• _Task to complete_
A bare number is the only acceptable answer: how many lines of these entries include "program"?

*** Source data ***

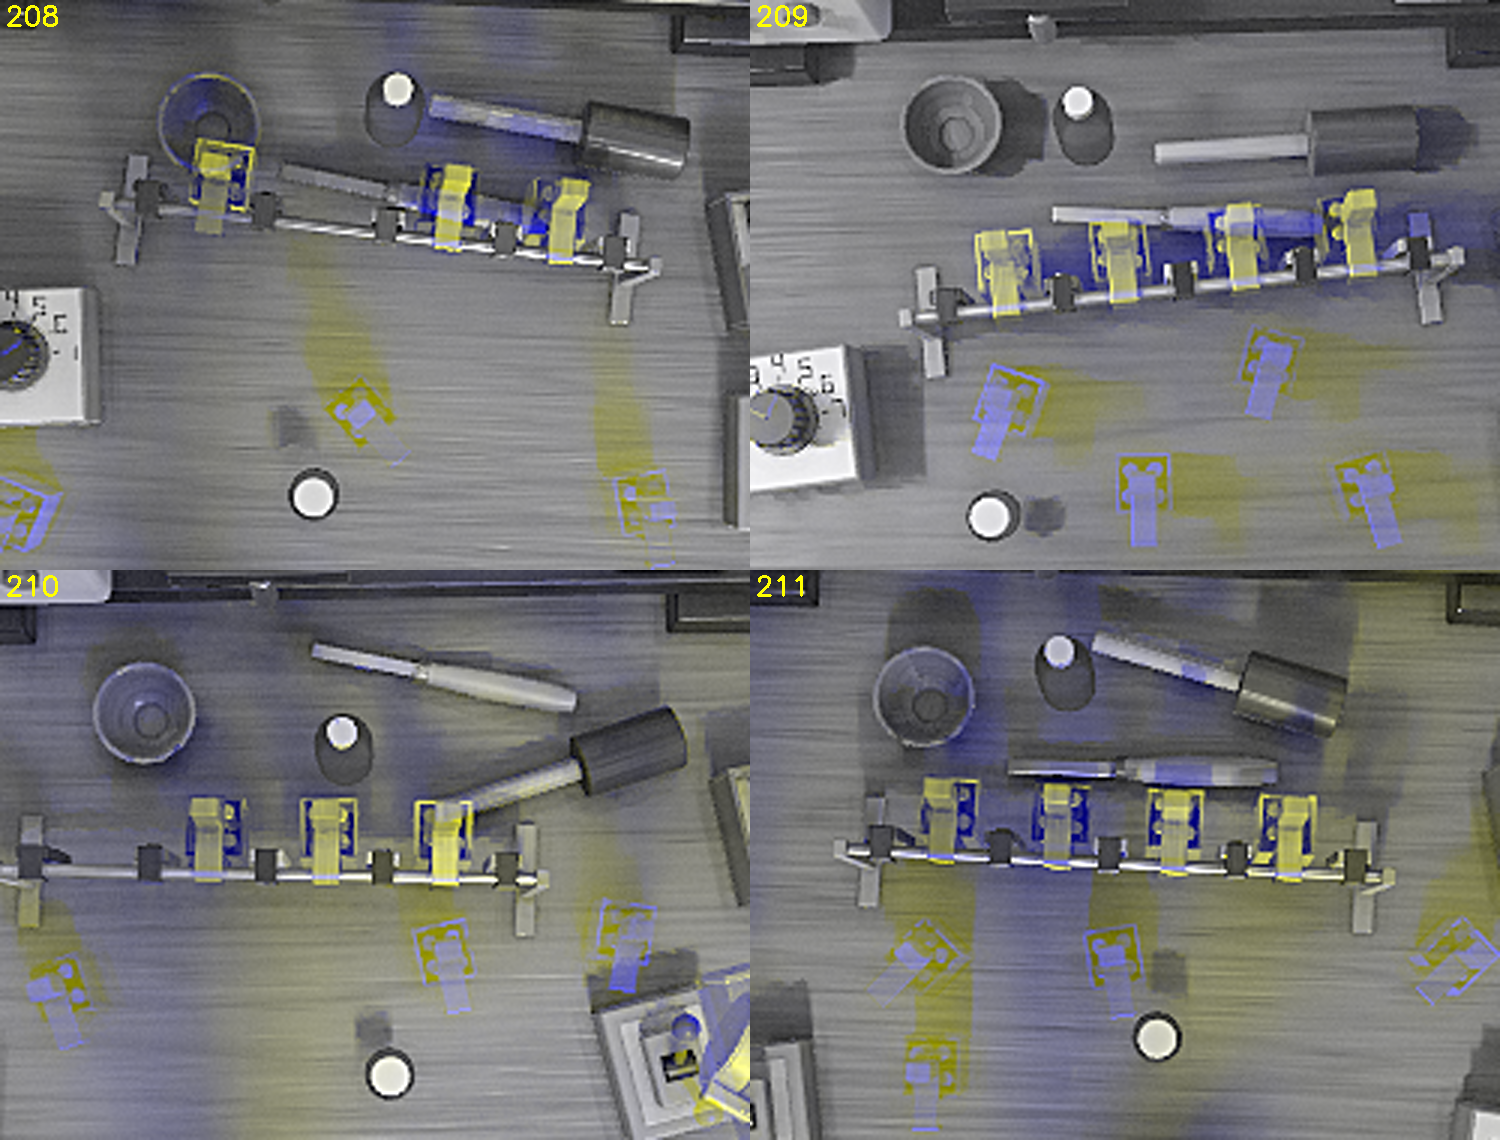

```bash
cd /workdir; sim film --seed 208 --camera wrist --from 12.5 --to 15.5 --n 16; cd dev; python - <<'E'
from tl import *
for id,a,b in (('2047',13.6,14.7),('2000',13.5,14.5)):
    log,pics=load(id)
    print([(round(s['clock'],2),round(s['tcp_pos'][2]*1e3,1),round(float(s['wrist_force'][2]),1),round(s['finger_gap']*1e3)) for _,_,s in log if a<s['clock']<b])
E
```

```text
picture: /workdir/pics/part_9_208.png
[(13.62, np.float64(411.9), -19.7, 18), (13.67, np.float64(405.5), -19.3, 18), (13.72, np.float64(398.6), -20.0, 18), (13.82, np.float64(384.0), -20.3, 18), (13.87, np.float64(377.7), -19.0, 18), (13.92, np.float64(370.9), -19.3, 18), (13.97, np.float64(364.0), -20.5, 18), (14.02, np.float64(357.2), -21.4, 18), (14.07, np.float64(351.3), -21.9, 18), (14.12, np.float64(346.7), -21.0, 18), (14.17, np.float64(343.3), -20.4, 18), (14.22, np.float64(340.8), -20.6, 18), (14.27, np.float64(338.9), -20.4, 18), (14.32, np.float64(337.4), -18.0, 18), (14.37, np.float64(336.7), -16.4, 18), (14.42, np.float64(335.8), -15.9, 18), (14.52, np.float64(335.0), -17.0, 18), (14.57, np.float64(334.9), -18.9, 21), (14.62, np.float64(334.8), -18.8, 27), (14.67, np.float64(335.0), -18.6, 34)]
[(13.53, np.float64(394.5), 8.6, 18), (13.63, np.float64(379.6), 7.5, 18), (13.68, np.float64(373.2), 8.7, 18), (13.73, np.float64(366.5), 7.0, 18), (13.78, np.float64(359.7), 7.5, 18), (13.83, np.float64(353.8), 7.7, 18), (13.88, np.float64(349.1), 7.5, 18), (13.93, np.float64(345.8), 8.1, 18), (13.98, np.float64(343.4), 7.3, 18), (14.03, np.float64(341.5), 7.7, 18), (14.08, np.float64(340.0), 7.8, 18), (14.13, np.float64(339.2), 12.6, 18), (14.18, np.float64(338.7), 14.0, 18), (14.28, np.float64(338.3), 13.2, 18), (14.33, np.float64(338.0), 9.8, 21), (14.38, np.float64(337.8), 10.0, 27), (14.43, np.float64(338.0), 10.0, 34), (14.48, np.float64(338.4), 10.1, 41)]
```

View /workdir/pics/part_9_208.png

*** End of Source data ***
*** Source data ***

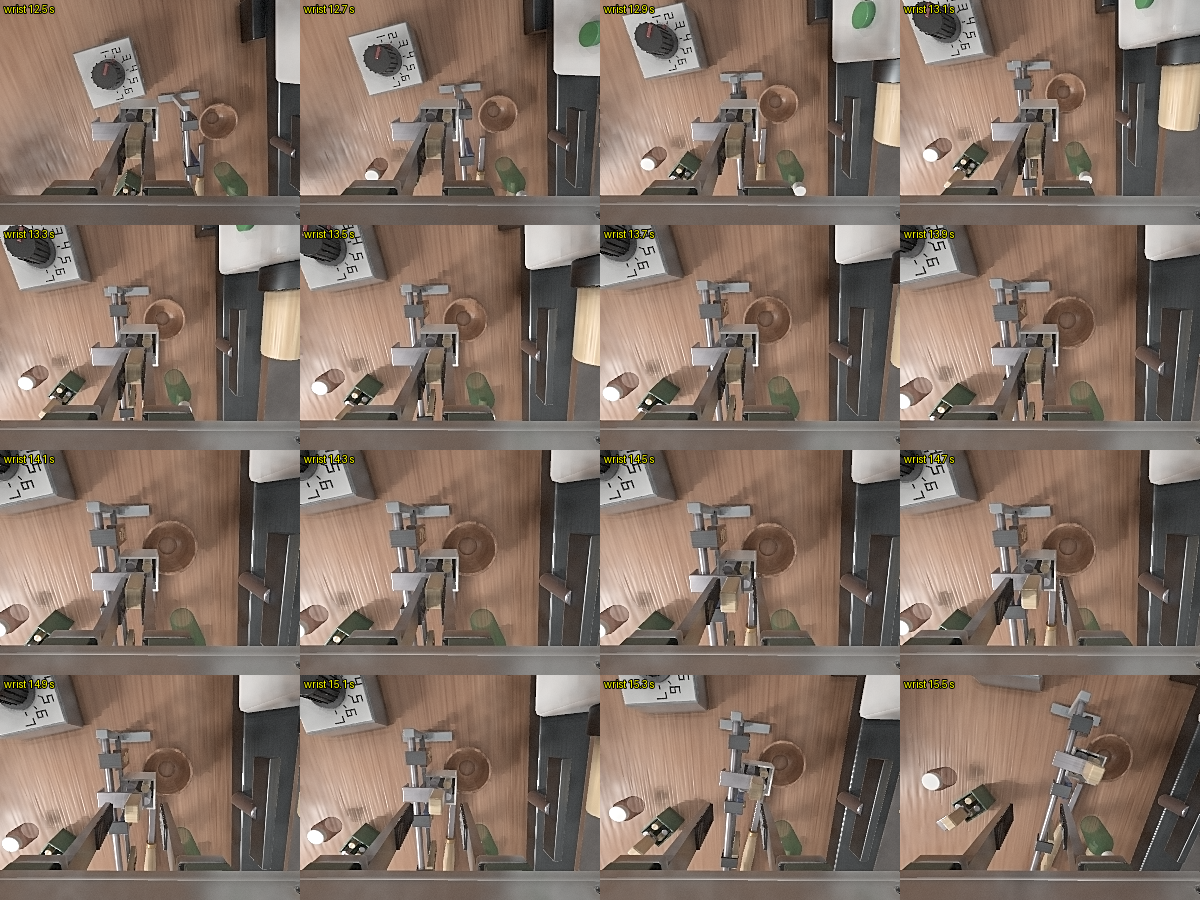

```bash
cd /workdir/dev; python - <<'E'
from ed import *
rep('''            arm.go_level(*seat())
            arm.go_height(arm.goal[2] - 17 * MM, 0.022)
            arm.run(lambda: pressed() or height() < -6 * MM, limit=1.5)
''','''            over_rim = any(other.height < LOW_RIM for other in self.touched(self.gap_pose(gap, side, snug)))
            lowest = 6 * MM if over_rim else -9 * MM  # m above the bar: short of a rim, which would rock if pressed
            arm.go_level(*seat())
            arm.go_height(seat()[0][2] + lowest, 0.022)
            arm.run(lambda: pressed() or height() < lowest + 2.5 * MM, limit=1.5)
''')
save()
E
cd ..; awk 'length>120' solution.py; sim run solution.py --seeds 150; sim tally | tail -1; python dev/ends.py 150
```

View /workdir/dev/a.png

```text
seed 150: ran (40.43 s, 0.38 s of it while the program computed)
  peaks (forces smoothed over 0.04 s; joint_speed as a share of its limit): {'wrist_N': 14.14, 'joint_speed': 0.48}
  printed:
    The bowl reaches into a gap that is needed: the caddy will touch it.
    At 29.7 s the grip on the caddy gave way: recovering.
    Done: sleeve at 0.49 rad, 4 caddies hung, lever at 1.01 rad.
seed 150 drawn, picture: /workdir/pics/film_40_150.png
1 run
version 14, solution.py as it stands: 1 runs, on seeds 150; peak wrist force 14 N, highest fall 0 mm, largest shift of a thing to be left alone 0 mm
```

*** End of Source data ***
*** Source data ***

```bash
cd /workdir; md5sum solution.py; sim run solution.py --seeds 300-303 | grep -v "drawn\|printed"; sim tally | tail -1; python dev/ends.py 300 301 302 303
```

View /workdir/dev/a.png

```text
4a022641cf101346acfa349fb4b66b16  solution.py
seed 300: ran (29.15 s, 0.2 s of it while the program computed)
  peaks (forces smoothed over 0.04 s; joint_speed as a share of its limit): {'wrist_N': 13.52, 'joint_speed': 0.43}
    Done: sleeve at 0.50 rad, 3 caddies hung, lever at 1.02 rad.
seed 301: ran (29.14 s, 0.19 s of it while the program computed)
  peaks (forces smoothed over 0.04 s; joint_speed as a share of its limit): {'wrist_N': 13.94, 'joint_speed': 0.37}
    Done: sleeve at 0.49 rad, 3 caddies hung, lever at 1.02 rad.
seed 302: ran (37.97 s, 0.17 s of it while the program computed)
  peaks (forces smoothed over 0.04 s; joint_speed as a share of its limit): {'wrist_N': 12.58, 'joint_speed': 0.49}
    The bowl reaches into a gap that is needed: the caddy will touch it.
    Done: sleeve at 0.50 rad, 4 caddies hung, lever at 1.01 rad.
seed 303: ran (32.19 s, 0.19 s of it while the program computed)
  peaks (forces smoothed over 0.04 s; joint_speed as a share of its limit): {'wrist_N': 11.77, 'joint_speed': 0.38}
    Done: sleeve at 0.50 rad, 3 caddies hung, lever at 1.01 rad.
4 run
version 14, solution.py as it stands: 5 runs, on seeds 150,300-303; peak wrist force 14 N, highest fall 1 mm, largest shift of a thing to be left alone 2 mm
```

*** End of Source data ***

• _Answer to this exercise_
5